Так бы они воевали, как командовали. Приказ о том, чтобы не давать никому остающегося бензина, был отдан по согласованию с генералом Варенниковым. Стратег. Я слушал заклинания командиров, а в голове всплывали слова бойцов, неоднократно сказанные об этом военачальнике. Не приведи Господи, было помянуть при них — солдатах и младших офицерах, на чьих руках умирали их товарищи, — Звезду Героя Валентина Варенникова. Сразу следовала реплика: «Ему Звезду, а его телке — за БЗ». И неважно уж сейчас, какой из двух телок — той, что упала с лошади на конной прогулке и сломала руку, или той, которая, убыв в загранкомандировку из советского совхоза, верой и правдой одаривала его теплым парным молоком.
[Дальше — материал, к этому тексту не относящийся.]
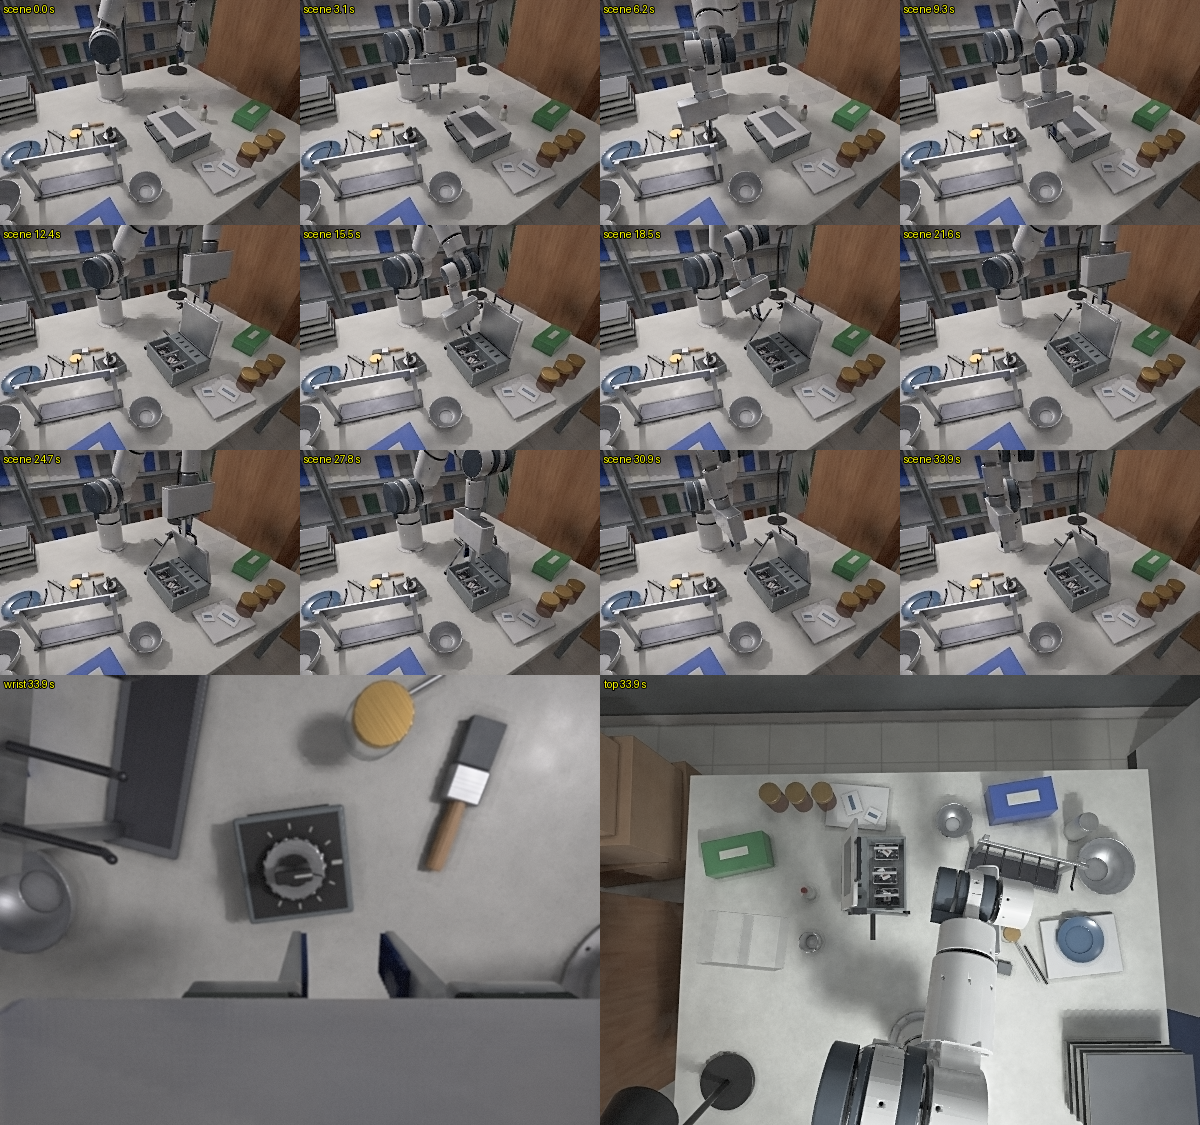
Не знаю, сам их не видел, только слышал неоднократно. В этот момент для меня было уже неважно, был ли он по–настоящему талантливым и прозорливым генералом. Возможно, и был. Важно другое. Он был крайне жесток по отношению к простым солдатам, жесток как помещик к крепостным. Наверное, он и воспринимал их именно как крепостных, как живые игрушки. Этих голодных, потерявших человеческий облик, но только не собственную гордость, пацанов, которые были готовы стоять до конца. Этих мальчиков–героев, вчерашних школьников, с автоматами в руках. Он не сумел вернуть матерям их сыновей, а слал домой десятки тысяч цинковых гробов, реализуя на практике штабные игры на картах, рисуя на них синие и красные стрелки. Черные от копоти лица лежащих шеренгами и укрытых брезентом пацанов на аэродромах в Кундузе, Кандагаре, Джелалабаде, Шинданде. Целлофановые мешки с разложившимися останками мальчиков в Кабульском морге. Гробы, гробы, гробы. Десятки тысяч гробов. Пусть они ему вечно снятся. Это — цена его золотой звезды.
Я не оговорился, упомянув десятки тысяч гробов. Эта цифры согласуются с реальностью. Легче, конечно, поверить в цифру 15 тысяч и сравнивать ее с жертвами ДТП на дорогах. Проще всего поверить государству и успокоиться. Но если воспринимать ложь как данное, то нас и дальше будут успешно обманывать.
В 1986 году я пробовал сосчитать цифру реальных потерь на этой войне. 23 февраля состоялось торжественное открытие стелы афгано–советской дружбы в Центральном военном госпитале в Кабуле. На церемонии присутствовал президент Афганистана Наджибулла. По окончании праздника я открыто спросил начальника госпиталя, полковника Немытина о боевых потерях.
— Какие такие боевые потери? — удивился улыбающийся военврач. — Сейчас в госпитале одни «самострелы». Боевых потерь нет.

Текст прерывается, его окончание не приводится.